"How do we know Bicom therapy is effective?"
This is one of the most common questions our team receives, and it's one that we are happy to answer. We always recommend potential clients attend one of our training seminars to see for themselves, but if you can't be there to see it in action, the next best thing is an independent double-blind study. We've broken down this study, undertaken by researchers in Austria and Italy, to help explain the fundamentals.
Researchers started with the hormone Thyroxine, which is secreted by the thyroid gland and in normal amounts is essential for metamorphosis in amphibians. In larger than normal amounts, however, Thyroxine can slow and even inhibit metamorphosis of tadpoles, which was the focus of this study. Researchers used the BICOM device to scan the wave signatures of a higher-than-usual thyroxine solution, and subsequently used the BICOM to confer the wave signatures to the water in which the tadpoles were living.

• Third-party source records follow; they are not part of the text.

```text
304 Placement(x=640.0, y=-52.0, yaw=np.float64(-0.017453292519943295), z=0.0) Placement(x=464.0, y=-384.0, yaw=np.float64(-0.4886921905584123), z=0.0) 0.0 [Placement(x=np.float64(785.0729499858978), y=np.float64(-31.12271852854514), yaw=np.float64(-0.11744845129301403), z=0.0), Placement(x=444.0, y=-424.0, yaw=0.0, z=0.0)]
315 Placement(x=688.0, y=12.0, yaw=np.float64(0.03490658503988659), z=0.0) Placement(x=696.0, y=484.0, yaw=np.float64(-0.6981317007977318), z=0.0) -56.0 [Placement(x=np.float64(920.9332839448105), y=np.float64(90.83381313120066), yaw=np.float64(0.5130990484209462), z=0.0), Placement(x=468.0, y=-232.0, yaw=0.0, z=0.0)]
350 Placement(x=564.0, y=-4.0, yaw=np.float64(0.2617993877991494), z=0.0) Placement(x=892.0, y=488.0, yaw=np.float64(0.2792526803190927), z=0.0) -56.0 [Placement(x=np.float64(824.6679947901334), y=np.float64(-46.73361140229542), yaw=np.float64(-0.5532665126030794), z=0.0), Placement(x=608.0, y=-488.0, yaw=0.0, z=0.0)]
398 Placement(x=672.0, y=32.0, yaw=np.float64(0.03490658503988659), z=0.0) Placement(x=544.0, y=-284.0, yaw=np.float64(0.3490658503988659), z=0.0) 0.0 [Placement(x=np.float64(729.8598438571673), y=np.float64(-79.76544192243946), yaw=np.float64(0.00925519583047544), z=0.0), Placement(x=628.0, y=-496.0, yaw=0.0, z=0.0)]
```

Even though the water had no actual Thyroxine hormones in it, the tadpoles' growth (or lack thereof) made it seem as though there was too much Thyroxine in the water, and their growth was inhibited much the same way it would be if there actually was a concentration of "too much" Thyroxine in the water.
The authors of the paper clarify that the results should not be taken as an indicator for therapeutic use, but rather that the electronic transfer of chemical information is possible. More studies are on the way that will hopefully be able to more firmly indicate the efficacy of BICOM therapy, but the results of this study give us hope for the future of the treatment method and for BICOM therapy!